I first have been thinking about the functions, and I would have an answer for $$\mathcal{O}$$, because you can prove with induction that $$2^{n} < n!, \forall n\geq 4$$. Meaning my C would be 1 here. However, I have no idea how to prove it for every C and would be grateful for any guidance! (It would already help to know how to start. Probably like, let $$C$$ be greater 0, and then I have to show that for any Value of this $$C$$, there is... because... My biggest struggle is to find meaningful estimations to get a chain of inequalities.)

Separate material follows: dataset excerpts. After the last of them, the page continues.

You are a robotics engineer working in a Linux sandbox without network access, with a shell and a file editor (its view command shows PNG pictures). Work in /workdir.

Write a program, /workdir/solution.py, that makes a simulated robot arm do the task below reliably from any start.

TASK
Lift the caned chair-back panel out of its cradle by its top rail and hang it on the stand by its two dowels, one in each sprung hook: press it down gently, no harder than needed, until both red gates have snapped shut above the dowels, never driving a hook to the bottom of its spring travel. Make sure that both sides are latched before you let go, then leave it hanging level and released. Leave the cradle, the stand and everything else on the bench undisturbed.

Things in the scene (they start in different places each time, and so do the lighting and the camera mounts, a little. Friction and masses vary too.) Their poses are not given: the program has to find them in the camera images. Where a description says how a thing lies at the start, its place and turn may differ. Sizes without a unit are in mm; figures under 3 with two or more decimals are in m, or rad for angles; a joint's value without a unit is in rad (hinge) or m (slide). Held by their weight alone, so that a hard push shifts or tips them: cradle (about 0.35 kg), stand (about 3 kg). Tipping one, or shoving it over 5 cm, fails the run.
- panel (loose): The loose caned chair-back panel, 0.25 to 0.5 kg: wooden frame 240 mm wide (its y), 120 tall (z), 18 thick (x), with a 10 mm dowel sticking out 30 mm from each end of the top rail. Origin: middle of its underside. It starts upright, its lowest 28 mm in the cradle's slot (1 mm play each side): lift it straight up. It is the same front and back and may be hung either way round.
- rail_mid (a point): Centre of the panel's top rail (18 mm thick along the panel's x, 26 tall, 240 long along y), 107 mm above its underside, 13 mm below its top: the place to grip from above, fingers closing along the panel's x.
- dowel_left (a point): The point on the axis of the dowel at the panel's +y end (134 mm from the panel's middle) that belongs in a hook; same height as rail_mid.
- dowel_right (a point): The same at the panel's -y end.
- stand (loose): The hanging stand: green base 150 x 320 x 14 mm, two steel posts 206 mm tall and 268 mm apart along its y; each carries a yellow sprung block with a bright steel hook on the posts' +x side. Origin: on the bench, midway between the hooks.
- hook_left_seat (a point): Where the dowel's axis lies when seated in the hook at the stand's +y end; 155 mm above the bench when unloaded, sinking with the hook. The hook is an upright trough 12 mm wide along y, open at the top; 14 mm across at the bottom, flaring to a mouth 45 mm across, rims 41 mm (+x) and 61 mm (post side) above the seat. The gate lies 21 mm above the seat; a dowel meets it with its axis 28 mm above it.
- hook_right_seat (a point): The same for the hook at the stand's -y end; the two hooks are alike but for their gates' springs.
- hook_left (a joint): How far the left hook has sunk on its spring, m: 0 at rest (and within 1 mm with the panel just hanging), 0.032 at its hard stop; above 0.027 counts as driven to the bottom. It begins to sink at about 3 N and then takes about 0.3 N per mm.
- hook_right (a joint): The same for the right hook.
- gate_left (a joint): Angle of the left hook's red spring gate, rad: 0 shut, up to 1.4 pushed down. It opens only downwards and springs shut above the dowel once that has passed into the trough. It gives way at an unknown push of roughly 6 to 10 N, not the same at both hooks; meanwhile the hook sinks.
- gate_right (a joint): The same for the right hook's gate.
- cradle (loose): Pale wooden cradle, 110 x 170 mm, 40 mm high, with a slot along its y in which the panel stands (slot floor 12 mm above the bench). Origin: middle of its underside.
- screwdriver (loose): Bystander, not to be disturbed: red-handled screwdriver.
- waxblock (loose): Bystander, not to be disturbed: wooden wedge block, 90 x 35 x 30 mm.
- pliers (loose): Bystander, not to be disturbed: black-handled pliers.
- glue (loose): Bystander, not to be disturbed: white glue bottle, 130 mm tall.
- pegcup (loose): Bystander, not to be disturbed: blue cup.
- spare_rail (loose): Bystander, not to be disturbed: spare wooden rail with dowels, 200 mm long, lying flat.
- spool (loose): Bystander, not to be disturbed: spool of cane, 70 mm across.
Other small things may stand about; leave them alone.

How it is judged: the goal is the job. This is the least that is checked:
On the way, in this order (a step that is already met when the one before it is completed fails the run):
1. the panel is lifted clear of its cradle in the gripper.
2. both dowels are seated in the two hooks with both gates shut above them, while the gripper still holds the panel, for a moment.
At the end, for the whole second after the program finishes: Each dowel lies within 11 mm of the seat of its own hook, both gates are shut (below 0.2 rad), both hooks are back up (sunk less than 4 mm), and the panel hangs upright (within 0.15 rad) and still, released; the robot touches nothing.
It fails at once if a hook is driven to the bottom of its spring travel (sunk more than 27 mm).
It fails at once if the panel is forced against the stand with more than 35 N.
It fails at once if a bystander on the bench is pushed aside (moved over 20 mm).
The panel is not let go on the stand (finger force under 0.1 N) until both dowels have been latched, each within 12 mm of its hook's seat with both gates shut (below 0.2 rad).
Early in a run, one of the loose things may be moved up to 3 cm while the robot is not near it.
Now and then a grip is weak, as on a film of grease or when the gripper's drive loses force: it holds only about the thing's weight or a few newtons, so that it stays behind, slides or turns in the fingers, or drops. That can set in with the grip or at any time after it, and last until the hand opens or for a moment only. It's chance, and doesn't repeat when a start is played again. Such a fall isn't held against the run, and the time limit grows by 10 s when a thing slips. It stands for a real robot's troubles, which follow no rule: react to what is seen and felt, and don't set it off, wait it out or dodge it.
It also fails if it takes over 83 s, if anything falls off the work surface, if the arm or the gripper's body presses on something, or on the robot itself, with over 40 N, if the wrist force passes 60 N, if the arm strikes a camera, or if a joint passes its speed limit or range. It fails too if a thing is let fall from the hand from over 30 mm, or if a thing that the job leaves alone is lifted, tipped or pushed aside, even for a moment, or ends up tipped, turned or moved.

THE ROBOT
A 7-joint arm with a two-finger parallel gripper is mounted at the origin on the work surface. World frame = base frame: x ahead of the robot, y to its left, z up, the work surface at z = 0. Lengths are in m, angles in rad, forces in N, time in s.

• Try using Sterling’s approximation. – prime_hit May 19 '20 at 20:52
• $2\cdot2\cdot2\cdot2\lt1\cdot2\cdot3\cdot4$ and $\underbrace{2\cdot2\cdots2}_{n-5\ 2\text{'s}}\lt5\cdot6\cdots n-1.$ So for $n\ge5$, $\underbrace{2\cdot2\cdots2}_{n \ 2\text{'s}}\lt1\cdot2\cdot3\cdot4\cdot5\cdot6\cdots(n-1)\cdot 2= n!/(n/2)$ – John L. May 20 '20 at 0:32

Pick $$n_0 = \max\{ -\log c, 10 \}$$. Then, for all $$n \ge n_0 \ge 10$$: $$2^n = \frac{4^n}{2^n} \le \frac{4^n}{2^{n_0}} \le \frac{4^n}{1/c} = c \cdot (4^{n-10} \cdot 4^{10}) < c \cdot (4^{n-10} \cdot 10!) \le cn!$$

One way to prove $$f(n) = o(g(n))$$ is to prove that:

\begin{align*} \lim_{n \to \infty} \frac{f(n)}{g(n)} &= 0 \end{align*}

In this case, you know that:

\begin{align*} \lim_{n \to \infty} \frac{2^n}{n!} &= 0 \end{align*}

since the series for $$e^x$$ converges for all $$x$$, so it converges for $$x = 2$$, and the terms of a convergent series have limit 0.

Or, if you take $$n \ge 2$$, you see that:

\begin{align*} \frac{2^n}{n!} &= \frac{2}{1} \cdot \frac{2}{2} \cdot \frac{2}{3} \dotsm \frac{2}{n} \end{align*}

Each successive factor after the second is smaller than 1, so the infinite product diverges to 0. That is, you can write for $$n \ge 2$$:

\begin{align*} 0 &\le \frac{2^n}{n!} \le \frac{2}{1} \cdot \frac{2}{2} \cdot \left(\frac{2}{3} \right)^{n - 2} \end{align*}

As $$n \to \infty$$, the right hand side tends to 0.

• The OP wanted a proof with quantifiers, probably as exercise – HEKTO May 20 '20 at 2:59

$$2^n$$ is the product of n numbers which are all equal to 2.

n! is the product of n numbers from 1 to n.

Once n ≥ 3, if you increase n by 1, $$2^n$$ is doubled, while n! is multiplied by 4 or more. So basic maths shows that for n ≥ 3, $$n! ≥ 6/64 \cdot 4^n$$.

Given any C > 0 from the definition, you calculate how large n would have to be to make $$2^n < 6/64 \cdot 4^n$$.